Andrew has deep experience in public pensions, having arrived in Denver from Austin, where he was the Deputy Director of the Teacher Retirement System of Texas (TRS). Prior to that, he served as the Benefits and Services Executive Officer at the California State Teachers’ Retirement System (CalSTRS). Further evidencing his leadership role in the world of institutional investors, Andrew was recently elected to the Board of Directors of the Council of Institutional Investors (CII).
As you approach your first anniversary, how are you finding the transition to PERA, which is a bit smaller than TRS, but no less focused on the members and beneficiaries?

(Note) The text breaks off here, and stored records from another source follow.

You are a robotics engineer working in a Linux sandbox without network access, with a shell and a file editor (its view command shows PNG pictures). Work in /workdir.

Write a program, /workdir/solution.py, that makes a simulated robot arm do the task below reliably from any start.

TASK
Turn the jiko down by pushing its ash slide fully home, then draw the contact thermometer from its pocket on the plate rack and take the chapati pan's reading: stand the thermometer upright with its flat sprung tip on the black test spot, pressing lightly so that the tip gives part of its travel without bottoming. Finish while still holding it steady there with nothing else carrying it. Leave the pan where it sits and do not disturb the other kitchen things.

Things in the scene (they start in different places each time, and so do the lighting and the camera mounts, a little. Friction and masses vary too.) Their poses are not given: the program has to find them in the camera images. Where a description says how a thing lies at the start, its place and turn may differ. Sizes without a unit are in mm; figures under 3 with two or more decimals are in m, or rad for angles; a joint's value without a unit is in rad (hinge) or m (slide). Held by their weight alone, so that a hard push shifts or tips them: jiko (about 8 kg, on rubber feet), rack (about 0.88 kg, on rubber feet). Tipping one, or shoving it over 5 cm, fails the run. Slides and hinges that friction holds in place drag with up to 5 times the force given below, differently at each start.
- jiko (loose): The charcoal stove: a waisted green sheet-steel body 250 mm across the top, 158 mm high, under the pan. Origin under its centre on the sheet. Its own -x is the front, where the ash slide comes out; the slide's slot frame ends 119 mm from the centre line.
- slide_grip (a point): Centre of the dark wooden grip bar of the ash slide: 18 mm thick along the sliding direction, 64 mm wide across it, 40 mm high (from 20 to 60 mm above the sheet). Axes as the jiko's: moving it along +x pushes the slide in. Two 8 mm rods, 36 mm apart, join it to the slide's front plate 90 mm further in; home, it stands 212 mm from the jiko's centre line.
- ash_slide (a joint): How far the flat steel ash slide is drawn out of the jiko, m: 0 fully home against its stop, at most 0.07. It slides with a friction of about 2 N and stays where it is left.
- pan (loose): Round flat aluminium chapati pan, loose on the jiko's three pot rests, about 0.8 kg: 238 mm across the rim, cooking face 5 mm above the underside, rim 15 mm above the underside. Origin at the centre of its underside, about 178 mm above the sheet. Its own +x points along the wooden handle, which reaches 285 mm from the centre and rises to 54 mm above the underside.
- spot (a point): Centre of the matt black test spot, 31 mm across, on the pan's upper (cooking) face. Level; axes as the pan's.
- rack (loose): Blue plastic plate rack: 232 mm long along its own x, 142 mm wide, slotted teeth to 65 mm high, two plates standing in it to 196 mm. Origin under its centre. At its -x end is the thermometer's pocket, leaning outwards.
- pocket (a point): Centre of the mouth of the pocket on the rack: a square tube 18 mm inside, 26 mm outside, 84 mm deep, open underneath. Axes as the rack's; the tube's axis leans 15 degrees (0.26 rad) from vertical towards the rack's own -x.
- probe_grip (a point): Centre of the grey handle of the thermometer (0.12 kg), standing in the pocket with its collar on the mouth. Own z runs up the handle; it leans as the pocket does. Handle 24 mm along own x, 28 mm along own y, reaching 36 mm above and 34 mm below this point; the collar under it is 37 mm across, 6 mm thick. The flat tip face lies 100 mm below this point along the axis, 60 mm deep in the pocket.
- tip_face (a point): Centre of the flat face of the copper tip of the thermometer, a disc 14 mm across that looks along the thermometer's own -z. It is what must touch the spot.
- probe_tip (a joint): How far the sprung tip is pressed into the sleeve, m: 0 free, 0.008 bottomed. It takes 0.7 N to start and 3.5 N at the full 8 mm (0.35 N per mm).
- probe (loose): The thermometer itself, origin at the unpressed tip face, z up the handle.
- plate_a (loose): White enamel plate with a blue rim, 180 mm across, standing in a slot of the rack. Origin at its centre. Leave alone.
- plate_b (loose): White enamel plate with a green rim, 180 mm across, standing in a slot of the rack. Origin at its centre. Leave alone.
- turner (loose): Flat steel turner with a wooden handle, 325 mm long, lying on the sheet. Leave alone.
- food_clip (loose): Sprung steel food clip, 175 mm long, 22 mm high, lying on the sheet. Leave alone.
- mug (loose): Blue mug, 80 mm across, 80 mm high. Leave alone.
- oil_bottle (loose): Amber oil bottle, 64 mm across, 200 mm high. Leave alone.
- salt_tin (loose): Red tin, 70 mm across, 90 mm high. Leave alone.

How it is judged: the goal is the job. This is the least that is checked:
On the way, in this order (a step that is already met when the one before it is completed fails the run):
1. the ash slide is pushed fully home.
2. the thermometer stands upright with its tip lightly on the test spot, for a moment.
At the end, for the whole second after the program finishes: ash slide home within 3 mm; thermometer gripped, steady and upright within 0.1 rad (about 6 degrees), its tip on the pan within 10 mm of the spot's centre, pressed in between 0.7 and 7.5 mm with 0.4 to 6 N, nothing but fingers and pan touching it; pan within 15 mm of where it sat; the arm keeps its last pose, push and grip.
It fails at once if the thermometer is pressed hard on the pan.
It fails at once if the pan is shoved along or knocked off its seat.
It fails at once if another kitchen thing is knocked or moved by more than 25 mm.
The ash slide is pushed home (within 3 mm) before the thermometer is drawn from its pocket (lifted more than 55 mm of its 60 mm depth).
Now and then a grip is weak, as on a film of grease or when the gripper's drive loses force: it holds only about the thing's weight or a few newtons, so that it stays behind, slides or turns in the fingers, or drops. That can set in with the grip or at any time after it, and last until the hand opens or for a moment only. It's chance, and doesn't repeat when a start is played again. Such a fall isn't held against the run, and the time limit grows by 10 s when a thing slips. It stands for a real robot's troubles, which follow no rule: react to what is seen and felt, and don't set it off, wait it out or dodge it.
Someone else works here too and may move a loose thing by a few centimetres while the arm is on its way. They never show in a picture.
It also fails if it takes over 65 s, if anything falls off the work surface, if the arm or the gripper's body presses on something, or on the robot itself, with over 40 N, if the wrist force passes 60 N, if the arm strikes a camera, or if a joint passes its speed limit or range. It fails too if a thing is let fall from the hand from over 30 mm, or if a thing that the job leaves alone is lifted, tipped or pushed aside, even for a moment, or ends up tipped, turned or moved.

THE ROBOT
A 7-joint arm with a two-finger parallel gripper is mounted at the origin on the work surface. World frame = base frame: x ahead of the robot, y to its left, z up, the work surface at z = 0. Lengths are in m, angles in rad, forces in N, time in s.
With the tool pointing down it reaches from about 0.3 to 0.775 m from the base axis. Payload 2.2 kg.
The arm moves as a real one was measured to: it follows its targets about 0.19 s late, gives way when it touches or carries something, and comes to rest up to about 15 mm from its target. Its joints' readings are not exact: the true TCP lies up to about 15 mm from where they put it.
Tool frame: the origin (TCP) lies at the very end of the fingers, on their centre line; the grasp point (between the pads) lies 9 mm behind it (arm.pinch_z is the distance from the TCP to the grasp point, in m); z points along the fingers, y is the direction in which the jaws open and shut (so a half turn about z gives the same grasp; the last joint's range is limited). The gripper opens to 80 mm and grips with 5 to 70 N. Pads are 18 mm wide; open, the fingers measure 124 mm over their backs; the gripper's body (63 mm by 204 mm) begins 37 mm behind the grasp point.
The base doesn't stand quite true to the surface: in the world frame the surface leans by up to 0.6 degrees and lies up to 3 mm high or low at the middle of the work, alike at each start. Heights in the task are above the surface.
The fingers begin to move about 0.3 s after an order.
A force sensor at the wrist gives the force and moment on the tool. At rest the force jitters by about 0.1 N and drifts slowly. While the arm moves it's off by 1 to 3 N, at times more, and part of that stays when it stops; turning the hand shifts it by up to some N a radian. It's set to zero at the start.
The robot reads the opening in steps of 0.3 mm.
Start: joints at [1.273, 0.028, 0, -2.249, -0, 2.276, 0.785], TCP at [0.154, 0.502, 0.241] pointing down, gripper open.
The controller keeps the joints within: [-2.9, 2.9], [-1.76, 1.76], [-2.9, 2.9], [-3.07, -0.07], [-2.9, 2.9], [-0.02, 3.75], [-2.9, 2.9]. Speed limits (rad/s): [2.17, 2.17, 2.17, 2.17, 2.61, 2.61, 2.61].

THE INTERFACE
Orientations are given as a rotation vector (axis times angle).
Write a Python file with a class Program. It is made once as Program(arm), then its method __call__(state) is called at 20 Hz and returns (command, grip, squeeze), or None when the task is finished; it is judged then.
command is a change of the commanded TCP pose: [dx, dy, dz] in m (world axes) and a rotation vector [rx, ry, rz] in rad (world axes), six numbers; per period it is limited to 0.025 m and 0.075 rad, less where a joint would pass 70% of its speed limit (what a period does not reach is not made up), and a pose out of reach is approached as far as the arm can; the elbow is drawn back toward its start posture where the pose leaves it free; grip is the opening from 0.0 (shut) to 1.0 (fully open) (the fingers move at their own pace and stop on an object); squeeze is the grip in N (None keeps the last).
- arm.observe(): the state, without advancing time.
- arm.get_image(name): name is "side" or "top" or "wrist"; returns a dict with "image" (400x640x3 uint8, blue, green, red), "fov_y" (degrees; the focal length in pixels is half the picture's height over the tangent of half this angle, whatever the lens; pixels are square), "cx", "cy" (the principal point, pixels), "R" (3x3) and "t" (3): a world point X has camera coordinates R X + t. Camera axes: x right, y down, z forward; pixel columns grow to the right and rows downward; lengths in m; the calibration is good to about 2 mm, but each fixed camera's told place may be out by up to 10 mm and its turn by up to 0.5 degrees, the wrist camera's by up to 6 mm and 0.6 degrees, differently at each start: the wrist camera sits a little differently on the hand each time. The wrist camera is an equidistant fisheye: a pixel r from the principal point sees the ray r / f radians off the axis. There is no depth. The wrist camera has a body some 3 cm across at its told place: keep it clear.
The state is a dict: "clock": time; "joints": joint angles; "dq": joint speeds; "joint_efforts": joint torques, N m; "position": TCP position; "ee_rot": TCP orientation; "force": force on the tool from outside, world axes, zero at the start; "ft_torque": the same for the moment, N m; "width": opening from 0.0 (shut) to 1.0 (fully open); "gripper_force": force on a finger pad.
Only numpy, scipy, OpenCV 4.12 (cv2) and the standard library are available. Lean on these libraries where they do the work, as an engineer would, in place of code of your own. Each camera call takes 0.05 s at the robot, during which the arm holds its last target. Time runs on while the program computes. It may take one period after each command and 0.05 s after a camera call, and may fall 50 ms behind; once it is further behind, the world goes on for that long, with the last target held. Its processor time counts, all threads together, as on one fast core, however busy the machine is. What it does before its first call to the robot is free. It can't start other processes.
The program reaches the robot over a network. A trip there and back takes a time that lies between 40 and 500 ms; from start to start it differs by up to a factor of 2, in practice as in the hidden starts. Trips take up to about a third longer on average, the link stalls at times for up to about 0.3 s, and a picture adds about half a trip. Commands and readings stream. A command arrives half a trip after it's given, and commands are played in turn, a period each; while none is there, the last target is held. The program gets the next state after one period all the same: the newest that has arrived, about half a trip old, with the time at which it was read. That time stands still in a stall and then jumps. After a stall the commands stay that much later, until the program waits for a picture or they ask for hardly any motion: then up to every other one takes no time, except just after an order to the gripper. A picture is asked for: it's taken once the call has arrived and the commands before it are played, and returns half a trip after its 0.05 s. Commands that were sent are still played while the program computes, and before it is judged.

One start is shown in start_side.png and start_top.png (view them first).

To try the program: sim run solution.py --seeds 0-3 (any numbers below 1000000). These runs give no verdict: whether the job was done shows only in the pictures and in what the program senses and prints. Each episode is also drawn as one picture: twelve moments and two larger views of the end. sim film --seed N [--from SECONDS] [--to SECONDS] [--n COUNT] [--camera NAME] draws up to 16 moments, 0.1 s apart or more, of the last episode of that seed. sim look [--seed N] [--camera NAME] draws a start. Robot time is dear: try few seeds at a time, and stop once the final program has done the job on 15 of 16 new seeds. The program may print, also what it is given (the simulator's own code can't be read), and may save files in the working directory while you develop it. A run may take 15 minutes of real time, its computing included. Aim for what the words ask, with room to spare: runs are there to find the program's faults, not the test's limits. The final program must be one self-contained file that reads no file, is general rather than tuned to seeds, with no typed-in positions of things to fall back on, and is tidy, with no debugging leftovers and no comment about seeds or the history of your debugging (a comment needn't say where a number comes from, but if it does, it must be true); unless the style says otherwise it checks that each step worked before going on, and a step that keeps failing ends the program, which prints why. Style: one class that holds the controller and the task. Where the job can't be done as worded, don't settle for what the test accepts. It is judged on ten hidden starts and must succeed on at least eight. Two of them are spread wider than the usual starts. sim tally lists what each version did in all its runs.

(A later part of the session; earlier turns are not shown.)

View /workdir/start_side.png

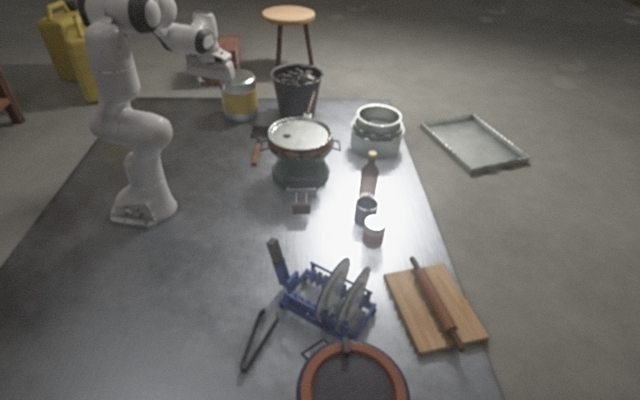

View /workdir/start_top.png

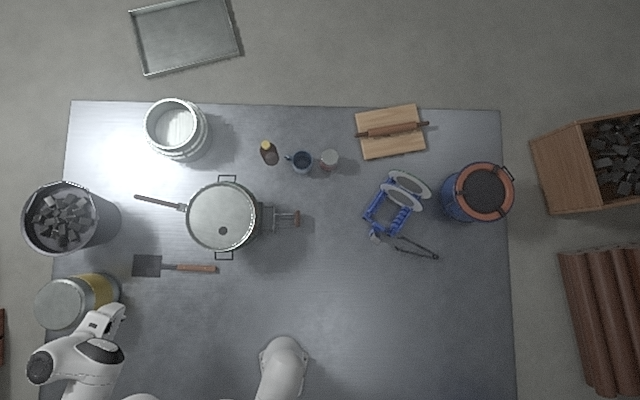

The transition from TRS to PERA has been greatly facilitated by a terrific executive team, supportive Board, and welcoming stakeholders. While PERA is a smaller organization than either CalSTRS or TRS in terms of assets under management and the number of both members and beneficiaries, what strikes me as unique is the complexity of the plan. Five divisions within the plan means five sets of distinct stakeholders, each with their own set of concerns. Complexity aside, PERA, like CalSTRS and TRS, is hyperfocused on its members, beneficiaries, and mission, which drives a strong collaborative culture that makes working here a rewarding experience.
What would you say are the biggest challenges you are facing in 2025 as you assist the PERA Board in fulfilling their fiduciary responsibilities?
The biggest challenge we’re facing in 2025 is the volatility in the market. PERA’s funded status is below the median of US Public Pension funds, which amplifies market uncertainties and swiftly captures the attention of the plan sponsor (the Colorado General Assembly) and our stakeholders. A big part of my job involves supporting PERA’s Board of Trustees with helpful information and guidance on complex investment, actuarial, and fiduciary concepts; when there’s a lot of noise generated by relatively short-term market events, that cacophony can distract and disrupt focus on PERA’s 30-year horizon and working toward the full funding of the plan.
Direction from Washington reflects very different approaches from those of the recent past, especially with changes in regulatory and economic priorities. How is PERA accommodating these adjustments in its planning?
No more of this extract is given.